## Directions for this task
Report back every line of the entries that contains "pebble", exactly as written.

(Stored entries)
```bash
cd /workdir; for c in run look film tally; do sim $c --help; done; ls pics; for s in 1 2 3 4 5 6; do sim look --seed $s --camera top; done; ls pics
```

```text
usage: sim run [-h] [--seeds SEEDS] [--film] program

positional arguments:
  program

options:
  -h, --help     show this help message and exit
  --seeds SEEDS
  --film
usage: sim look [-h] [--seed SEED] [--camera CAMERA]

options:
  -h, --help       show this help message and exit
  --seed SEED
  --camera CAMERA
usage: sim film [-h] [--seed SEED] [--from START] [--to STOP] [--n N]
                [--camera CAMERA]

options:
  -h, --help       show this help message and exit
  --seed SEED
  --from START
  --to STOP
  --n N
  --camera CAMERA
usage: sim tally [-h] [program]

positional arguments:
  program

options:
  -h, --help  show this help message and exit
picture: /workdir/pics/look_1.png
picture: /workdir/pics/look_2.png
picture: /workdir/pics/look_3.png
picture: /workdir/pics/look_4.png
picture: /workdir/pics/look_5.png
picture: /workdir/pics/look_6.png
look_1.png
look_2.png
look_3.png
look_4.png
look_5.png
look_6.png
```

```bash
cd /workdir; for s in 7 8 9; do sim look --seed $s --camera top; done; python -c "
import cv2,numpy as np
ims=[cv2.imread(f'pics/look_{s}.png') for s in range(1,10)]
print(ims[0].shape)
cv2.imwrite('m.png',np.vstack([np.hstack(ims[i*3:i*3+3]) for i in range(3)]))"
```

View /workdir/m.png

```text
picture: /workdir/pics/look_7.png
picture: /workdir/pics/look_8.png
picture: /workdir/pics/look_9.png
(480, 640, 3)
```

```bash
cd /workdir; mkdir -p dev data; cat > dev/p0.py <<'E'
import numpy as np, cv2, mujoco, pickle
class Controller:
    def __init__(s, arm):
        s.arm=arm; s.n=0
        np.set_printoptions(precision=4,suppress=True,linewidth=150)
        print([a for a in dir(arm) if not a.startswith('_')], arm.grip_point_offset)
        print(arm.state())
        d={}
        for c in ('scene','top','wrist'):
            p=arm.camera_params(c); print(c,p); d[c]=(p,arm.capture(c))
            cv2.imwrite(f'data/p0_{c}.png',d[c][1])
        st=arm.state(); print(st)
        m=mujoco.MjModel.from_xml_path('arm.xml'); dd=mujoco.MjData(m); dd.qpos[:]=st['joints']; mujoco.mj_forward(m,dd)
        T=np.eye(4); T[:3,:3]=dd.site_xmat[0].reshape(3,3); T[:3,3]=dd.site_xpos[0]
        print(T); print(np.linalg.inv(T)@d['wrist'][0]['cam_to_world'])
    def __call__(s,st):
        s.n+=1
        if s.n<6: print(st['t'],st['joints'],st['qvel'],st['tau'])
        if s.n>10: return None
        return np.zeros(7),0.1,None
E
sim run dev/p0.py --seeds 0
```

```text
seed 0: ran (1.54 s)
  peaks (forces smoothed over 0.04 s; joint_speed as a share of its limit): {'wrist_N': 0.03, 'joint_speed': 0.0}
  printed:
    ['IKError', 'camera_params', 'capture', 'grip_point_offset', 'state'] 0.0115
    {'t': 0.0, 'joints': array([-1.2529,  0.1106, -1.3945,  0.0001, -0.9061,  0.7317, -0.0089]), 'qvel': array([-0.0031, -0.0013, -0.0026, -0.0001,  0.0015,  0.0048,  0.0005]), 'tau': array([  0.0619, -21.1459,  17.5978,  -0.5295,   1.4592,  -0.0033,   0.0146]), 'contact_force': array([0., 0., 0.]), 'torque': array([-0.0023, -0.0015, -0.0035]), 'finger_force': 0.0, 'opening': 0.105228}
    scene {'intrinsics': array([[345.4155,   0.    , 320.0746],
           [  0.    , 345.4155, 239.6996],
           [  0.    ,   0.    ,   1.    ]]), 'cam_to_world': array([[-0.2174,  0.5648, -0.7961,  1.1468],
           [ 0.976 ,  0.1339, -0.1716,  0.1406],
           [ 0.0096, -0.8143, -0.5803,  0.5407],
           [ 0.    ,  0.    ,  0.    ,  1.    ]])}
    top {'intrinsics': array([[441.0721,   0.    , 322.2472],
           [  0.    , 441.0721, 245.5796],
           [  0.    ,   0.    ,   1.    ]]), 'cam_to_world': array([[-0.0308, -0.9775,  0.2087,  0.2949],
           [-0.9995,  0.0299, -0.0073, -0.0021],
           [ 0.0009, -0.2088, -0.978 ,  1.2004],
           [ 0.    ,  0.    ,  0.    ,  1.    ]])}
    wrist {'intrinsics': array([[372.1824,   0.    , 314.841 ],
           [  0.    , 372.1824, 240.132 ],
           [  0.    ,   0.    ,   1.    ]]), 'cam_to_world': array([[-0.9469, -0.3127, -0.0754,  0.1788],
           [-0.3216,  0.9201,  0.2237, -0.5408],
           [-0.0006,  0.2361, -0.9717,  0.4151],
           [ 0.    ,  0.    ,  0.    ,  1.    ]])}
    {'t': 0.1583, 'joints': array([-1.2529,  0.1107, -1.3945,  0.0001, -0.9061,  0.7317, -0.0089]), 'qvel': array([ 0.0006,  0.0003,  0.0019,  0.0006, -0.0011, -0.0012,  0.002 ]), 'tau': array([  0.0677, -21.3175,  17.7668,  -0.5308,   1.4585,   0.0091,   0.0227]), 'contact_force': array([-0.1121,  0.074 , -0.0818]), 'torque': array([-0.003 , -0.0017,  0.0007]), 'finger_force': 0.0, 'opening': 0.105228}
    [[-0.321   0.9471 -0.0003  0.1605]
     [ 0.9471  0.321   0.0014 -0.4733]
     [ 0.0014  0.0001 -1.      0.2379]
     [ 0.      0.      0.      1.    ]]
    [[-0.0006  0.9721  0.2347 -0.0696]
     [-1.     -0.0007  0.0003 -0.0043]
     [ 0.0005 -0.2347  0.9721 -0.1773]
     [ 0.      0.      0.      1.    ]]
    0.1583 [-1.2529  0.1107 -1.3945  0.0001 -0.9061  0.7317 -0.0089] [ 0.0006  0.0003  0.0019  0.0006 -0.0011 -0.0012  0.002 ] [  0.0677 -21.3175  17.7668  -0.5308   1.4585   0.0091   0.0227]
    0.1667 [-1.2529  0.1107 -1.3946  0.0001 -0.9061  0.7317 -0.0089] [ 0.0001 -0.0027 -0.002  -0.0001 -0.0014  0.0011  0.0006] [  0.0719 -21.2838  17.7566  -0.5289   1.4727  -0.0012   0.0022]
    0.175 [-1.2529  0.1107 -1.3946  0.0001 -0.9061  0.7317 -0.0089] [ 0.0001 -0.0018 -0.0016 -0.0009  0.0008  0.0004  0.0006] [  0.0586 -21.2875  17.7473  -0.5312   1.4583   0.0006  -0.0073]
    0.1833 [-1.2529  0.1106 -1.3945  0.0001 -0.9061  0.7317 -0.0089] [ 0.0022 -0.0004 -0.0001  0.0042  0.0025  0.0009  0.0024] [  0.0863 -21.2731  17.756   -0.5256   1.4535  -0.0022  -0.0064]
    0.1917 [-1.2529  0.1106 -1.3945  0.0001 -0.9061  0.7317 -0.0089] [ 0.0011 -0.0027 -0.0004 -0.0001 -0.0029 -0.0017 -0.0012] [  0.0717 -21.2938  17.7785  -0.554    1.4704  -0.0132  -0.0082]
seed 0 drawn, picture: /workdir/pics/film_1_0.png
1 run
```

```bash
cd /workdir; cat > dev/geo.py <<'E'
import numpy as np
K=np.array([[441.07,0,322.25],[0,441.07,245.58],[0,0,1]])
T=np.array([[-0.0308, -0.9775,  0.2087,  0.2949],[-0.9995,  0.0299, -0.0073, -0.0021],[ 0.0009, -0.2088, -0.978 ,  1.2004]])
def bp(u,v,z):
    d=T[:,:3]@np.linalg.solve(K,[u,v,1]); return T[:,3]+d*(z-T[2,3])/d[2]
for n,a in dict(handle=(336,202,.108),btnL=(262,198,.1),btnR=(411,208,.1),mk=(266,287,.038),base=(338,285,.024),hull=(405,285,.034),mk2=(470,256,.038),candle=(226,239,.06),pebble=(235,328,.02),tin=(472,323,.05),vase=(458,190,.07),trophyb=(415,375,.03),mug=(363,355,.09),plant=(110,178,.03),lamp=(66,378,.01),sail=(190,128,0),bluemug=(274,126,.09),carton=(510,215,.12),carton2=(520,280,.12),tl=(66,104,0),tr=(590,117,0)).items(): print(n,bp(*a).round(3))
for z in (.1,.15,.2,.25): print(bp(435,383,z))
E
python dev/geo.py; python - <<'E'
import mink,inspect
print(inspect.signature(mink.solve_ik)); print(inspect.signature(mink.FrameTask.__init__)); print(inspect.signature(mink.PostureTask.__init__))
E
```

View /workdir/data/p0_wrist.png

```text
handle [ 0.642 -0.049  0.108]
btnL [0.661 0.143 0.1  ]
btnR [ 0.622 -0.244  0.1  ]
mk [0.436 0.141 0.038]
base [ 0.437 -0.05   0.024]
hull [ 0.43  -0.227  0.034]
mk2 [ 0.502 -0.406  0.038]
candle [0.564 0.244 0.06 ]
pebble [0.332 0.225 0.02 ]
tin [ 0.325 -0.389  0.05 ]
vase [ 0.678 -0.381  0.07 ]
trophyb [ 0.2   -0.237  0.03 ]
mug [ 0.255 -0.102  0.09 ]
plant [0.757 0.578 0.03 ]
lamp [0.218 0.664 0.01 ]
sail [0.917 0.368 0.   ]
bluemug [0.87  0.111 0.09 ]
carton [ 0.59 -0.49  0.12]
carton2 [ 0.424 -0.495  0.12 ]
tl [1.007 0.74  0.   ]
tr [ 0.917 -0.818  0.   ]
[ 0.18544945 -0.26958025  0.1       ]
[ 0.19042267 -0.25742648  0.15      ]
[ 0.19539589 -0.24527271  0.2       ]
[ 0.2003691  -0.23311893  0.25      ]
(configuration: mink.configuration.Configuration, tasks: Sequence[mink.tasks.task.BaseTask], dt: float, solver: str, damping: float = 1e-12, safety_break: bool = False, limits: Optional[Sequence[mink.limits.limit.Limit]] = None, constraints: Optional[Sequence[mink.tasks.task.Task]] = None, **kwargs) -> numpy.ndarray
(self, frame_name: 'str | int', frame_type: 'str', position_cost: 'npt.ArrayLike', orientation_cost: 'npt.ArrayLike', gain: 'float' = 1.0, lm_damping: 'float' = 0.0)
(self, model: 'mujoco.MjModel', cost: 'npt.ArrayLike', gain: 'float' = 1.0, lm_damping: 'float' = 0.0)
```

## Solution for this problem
for n,a in dict(handle=(336,202,.108),btnL=(262,198,.1),btnR=(411,208,.1),mk=(266,287,.038),base=(338,285,.024),hull=(405,285,.034),mk2=(470,256,.038),candle=(226,239,.06),pebble=(235,328,.02),tin=(472,323,.05),vase=(458,190,.07),trophyb=(415,375,.03),mug=(363,355,.09),plant=(110,178,.03),lamp=(66,378,.01),sail=(190,128,0),bluemug=(274,126,.09),carton=(510,215,.12),carton2=(520,280,.12),tl=(66,104,0),tr=(590,117,0)).items(): print(n,bp(*a).round(3))
pebble [0.332 0.225 0.02 ]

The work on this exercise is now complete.